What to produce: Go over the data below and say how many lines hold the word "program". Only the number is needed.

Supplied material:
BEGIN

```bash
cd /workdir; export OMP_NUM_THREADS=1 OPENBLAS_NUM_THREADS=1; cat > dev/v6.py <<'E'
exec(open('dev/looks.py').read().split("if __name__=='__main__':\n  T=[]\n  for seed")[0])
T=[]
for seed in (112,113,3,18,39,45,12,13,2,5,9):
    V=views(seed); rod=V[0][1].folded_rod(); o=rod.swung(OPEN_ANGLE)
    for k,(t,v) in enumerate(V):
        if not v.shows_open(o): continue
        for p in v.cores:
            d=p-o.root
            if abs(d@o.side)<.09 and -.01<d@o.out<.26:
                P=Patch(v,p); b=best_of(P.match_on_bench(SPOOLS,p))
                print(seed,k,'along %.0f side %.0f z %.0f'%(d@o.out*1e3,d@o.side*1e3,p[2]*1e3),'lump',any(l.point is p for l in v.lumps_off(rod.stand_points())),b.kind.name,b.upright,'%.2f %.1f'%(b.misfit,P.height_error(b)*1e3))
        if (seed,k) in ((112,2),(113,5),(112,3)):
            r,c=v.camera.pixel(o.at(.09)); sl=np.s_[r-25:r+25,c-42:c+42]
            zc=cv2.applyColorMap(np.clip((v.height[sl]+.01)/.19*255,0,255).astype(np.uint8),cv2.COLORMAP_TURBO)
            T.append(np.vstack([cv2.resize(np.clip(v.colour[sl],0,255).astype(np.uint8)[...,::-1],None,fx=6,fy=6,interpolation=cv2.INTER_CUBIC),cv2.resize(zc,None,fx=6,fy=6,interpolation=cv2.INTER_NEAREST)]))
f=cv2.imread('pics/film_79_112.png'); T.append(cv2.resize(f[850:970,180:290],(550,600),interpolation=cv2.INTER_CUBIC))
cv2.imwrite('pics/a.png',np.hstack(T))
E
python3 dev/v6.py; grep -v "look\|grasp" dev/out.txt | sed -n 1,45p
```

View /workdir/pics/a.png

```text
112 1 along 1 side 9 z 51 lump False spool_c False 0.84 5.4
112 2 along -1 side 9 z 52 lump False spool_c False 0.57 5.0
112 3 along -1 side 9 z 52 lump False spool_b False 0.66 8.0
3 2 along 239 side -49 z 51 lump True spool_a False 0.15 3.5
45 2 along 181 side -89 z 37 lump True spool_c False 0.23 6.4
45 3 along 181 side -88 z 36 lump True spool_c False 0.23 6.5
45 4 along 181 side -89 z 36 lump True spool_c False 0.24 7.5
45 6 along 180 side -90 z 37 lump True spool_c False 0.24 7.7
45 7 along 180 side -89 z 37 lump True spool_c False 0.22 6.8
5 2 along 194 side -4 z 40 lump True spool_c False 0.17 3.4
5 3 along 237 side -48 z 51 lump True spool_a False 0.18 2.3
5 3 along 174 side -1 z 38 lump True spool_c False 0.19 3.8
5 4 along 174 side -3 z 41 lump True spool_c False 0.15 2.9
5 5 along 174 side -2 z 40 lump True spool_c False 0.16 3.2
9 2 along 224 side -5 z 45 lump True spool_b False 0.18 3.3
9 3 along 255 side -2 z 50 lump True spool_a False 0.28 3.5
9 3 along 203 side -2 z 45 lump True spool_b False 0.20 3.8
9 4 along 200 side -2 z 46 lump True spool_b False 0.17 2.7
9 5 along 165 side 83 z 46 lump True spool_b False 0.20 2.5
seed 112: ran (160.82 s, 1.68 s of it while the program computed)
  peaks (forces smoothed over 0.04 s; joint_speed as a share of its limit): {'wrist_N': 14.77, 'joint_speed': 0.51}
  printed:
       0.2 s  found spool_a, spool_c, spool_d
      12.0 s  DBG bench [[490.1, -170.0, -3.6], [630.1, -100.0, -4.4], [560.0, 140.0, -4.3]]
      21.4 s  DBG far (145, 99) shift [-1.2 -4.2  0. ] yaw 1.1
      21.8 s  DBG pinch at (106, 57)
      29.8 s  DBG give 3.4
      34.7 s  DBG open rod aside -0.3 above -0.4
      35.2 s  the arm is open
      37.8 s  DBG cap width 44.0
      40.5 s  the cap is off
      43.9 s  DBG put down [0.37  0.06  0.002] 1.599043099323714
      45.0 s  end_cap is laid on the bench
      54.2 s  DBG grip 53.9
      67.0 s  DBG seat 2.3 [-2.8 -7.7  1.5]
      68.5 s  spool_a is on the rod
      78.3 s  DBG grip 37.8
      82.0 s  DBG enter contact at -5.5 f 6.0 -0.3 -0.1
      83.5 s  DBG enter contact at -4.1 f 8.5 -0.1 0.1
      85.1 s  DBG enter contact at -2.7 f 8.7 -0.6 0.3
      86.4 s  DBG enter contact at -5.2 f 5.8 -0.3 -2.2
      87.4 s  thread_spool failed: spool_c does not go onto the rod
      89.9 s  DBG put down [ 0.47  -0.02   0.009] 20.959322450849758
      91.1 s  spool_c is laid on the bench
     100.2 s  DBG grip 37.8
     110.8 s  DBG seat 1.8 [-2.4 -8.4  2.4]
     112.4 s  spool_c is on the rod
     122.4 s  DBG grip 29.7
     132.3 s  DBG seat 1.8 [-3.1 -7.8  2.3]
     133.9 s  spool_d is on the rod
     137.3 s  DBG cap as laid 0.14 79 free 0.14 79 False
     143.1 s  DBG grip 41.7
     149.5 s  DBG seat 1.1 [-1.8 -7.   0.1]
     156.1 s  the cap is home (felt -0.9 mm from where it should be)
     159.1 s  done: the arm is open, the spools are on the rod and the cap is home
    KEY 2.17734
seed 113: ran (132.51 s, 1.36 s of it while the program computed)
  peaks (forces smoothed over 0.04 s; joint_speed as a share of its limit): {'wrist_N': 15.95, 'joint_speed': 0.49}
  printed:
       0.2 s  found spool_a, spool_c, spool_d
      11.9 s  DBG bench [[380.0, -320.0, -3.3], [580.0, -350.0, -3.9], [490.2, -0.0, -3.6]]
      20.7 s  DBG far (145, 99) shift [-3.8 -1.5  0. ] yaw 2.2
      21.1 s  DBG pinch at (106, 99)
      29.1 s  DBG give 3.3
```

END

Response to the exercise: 2